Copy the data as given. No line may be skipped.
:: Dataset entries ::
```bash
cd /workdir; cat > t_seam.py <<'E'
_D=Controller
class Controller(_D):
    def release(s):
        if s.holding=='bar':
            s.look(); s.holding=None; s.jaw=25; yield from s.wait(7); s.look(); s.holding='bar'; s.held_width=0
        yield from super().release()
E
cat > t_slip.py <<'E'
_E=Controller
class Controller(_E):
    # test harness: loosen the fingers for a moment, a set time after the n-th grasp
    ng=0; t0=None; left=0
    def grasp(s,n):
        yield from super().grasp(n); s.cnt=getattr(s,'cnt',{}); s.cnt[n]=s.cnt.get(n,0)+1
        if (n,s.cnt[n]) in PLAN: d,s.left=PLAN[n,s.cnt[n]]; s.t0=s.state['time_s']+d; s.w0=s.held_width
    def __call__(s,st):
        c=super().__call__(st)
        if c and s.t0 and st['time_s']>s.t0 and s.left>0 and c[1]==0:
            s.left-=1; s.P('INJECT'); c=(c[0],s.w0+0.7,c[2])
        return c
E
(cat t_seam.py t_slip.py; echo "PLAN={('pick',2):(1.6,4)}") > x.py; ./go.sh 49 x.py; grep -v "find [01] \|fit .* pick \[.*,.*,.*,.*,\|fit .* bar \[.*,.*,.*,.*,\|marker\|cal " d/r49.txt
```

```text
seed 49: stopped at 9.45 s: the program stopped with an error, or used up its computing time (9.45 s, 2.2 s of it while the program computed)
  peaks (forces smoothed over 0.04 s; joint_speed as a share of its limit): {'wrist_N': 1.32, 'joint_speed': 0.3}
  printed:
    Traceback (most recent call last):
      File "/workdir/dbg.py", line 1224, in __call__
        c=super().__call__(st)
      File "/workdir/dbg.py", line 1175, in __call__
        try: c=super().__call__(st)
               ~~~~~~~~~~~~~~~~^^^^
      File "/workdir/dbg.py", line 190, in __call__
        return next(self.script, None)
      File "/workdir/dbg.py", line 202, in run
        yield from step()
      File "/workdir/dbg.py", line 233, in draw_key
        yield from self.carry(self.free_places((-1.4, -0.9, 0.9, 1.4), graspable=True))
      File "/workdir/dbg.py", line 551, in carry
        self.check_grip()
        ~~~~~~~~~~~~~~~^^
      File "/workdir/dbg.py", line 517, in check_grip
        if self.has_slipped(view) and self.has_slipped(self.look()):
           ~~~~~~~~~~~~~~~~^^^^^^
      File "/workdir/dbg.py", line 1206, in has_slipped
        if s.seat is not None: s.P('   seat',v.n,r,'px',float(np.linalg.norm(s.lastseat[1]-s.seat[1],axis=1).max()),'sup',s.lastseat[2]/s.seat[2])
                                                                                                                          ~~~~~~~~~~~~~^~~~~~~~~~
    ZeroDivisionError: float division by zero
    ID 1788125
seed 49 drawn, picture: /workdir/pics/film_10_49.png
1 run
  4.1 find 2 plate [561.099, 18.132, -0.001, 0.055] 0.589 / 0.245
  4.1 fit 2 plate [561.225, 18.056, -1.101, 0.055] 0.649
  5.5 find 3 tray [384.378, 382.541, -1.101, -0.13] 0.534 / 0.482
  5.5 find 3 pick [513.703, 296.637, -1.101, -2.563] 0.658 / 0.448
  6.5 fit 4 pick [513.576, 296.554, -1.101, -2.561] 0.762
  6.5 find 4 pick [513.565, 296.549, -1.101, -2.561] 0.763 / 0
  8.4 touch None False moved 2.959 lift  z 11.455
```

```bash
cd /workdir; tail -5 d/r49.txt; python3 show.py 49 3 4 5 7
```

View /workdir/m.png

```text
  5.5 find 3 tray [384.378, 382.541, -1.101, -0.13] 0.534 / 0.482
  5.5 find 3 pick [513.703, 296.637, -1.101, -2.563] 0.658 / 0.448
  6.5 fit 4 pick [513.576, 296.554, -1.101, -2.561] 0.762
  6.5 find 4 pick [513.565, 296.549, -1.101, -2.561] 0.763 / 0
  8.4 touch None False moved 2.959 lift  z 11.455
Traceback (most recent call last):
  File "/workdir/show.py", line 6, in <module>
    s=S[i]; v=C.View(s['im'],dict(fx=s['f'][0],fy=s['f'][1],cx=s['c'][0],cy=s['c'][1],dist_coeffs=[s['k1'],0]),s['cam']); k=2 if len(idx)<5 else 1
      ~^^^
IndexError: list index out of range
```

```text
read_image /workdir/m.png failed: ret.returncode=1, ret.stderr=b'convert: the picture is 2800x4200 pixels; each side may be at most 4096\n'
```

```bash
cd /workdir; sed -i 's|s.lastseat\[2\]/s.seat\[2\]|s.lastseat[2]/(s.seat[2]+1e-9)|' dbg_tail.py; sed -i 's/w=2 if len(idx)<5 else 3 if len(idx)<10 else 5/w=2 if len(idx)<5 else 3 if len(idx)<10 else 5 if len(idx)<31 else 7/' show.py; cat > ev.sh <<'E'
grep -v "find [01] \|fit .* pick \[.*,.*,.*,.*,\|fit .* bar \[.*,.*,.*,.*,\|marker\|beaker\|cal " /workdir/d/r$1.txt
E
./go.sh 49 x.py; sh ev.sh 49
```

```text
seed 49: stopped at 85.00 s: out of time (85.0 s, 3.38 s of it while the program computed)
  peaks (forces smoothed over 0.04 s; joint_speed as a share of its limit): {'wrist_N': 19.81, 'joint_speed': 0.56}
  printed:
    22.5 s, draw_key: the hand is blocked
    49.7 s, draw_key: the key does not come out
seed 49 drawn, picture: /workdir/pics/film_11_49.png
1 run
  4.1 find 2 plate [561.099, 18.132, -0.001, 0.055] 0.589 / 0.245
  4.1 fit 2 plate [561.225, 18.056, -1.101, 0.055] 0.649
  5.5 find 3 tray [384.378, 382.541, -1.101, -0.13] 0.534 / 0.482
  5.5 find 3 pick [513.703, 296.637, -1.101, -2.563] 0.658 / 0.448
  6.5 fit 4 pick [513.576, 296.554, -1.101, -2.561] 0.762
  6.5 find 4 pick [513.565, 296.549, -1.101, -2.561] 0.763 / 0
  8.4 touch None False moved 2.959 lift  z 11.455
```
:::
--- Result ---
```bash
cd /workdir; cat > t_seam.py <<'E'
_D=Controller
class Controller(_D):
    def release(s):
        if s.holding=='bar':
            s.look(); s.holding=None; s.jaw=25; yield from s.wait(7); s.look(); s.holding='bar'; s.held_width=0
        yield from super().release()
E
cat > t_slip.py <<'E'
_E=Controller
class Controller(_E):
    # test harness: loosen the fingers for a moment, a set time after the n-th grasp
    ng=0; t0=None; left=0
    def grasp(s,n):
        yield from super().grasp(n); s.cnt=getattr(s,'cnt',{}); s.cnt[n]=s.cnt.get(n,0)+1
        if (n,s.cnt[n]) in PLAN: d,s.left=PLAN[n,s.cnt[n]]; s.t0=s.state['time_s']+d; s.w0=s.held_width
    def __call__(s,st):
        c=super().__call__(st)
        if c and s.t0 and st['time_s']>s.t0 and s.left>0 and c[1]==0:
            s.left-=1; s.P('INJECT'); c=(c[0],s.w0+0.7,c[2])
        return c
E
(cat t_seam.py t_slip.py; echo "PLAN={('pick',2):(1.6,4)}") > x.py; ./go.sh 49 x.py; grep -v "find [01] \|fit .* pick \[.*,.*,.*,.*,\|fit .* bar \[.*,.*,.*,.*,\|marker\|cal " d/r49.txt
```

```text
seed 49: stopped at 9.45 s: the program stopped with an error, or used up its computing time (9.45 s, 2.2 s of it while the program computed)
  peaks (forces smoothed over 0.04 s; joint_speed as a share of its limit): {'wrist_N': 1.32, 'joint_speed': 0.3}
  printed:
    Traceback (most recent call last):
      File "/workdir/dbg.py", line 1224, in __call__
        c=super().__call__(st)
      File "/workdir/dbg.py", line 1175, in __call__
        try: c=super().__call__(st)
               ~~~~~~~~~~~~~~~~^^^^
      File "/workdir/dbg.py", line 190, in __call__
        return next(self.script, None)
      File "/workdir/dbg.py", line 202, in run
        yield from step()
      File "/workdir/dbg.py", line 233, in draw_key
        yield from self.carry(self.free_places((-1.4, -0.9, 0.9, 1.4), graspable=True))
      File "/workdir/dbg.py", line 551, in carry
        self.check_grip()
        ~~~~~~~~~~~~~~~^^
      File "/workdir/dbg.py", line 517, in check_grip
        if self.has_slipped(view) and self.has_slipped(self.look()):
           ~~~~~~~~~~~~~~~~^^^^^^
      File "/workdir/dbg.py", line 1206, in has_slipped
        if s.seat is not None: s.P('   seat',v.n,r,'px',float(np.linalg.norm(s.lastseat[1]-s.seat[1],axis=1).max()),'sup',s.lastseat[2]/s.seat[2])
                                                                                                                          ~~~~~~~~~~~~~^~~~~~~~~~
    ZeroDivisionError: float division by zero
    ID 1788125
seed 49 drawn, picture: /workdir/pics/film_10_49.png
1 run
  4.1 find 2 plate [561.099, 18.132, -0.001, 0.055] 0.589 / 0.245
  4.1 fit 2 plate [561.225, 18.056, -1.101, 0.055] 0.649
  5.5 find 3 tray [384.378, 382.541, -1.101, -0.13] 0.534 / 0.482
  5.5 find 3 pick [513.703, 296.637, -1.101, -2.563] 0.658 / 0.448
  6.5 fit 4 pick [513.576, 296.554, -1.101, -2.561] 0.762
  6.5 find 4 pick [513.565, 296.549, -1.101, -2.561] 0.763 / 0
  8.4 touch None False moved 2.959 lift  z 11.455
```

```bash
cd /workdir; tail -5 d/r49.txt; python3 show.py 49 3 4 5 7
```

View /workdir/m.png

```text
  5.5 find 3 tray [384.378, 382.541, -1.101, -0.13] 0.534 / 0.482
  5.5 find 3 pick [513.703, 296.637, -1.101, -2.563] 0.658 / 0.448
  6.5 fit 4 pick [513.576, 296.554, -1.101, -2.561] 0.762
  6.5 find 4 pick [513.565, 296.549, -1.101, -2.561] 0.763 / 0
  8.4 touch None False moved 2.959 lift  z 11.455
Traceback (most recent call last):
  File "/workdir/show.py", line 6, in <module>
    s=S[i]; v=C.View(s['im'],dict(fx=s['f'][0],fy=s['f'][1],cx=s['c'][0],cy=s['c'][1],dist_coeffs=[s['k1'],0]),s['cam']); k=2 if len(idx)<5 else 1
      ~^^^
IndexError: list index out of range
```

```text
read_image /workdir/m.png failed: ret.returncode=1, ret.stderr=b'convert: the picture is 2800x4200 pixels; each side may be at most 4096\n'
```

```bash
cd /workdir; sed -i 's|s.lastseat\[2\]/s.seat\[2\]|s.lastseat[2]/(s.seat[2]+1e-9)|' dbg_tail.py; sed -i 's/w=2 if len(idx)<5 else 3 if len(idx)<10 else 5/w=2 if len(idx)<5 else 3 if len(idx)<10 else 5 if len(idx)<31 else 7/' show.py; cat > ev.sh <<'E'
grep -v "find [01] \|fit .* pick \[.*,.*,.*,.*,\|fit .* bar \[.*,.*,.*,.*,\|marker\|beaker\|cal " /workdir/d/r$1.txt
E
./go.sh 49 x.py; sh ev.sh 49
```

```text
seed 49: stopped at 85.00 s: out of time (85.0 s, 3.38 s of it while the program computed)
  peaks (forces smoothed over 0.04 s; joint_speed as a share of its limit): {'wrist_N': 19.81, 'joint_speed': 0.56}
  printed:
    22.5 s, draw_key: the hand is blocked
    49.7 s, draw_key: the key does not come out
seed 49 drawn, picture: /workdir/pics/film_11_49.png
1 run
  4.1 find 2 plate [561.099, 18.132, -0.001, 0.055] 0.589 / 0.245
  4.1 fit 2 plate [561.225, 18.056, -1.101, 0.055] 0.649
  5.5 find 3 tray [384.378, 382.541, -1.101, -0.13] 0.534 / 0.482
  5.5 find 3 pick [513.703, 296.637, -1.101, -2.563] 0.658 / 0.448
  6.5 fit 4 pick [513.576, 296.554, -1.101, -2.561] 0.762
  6.5 find 4 pick [513.565, 296.549, -1.101, -2.561] 0.763 / 0
  8.4 touch None False moved 2.959 lift  z 11.455
```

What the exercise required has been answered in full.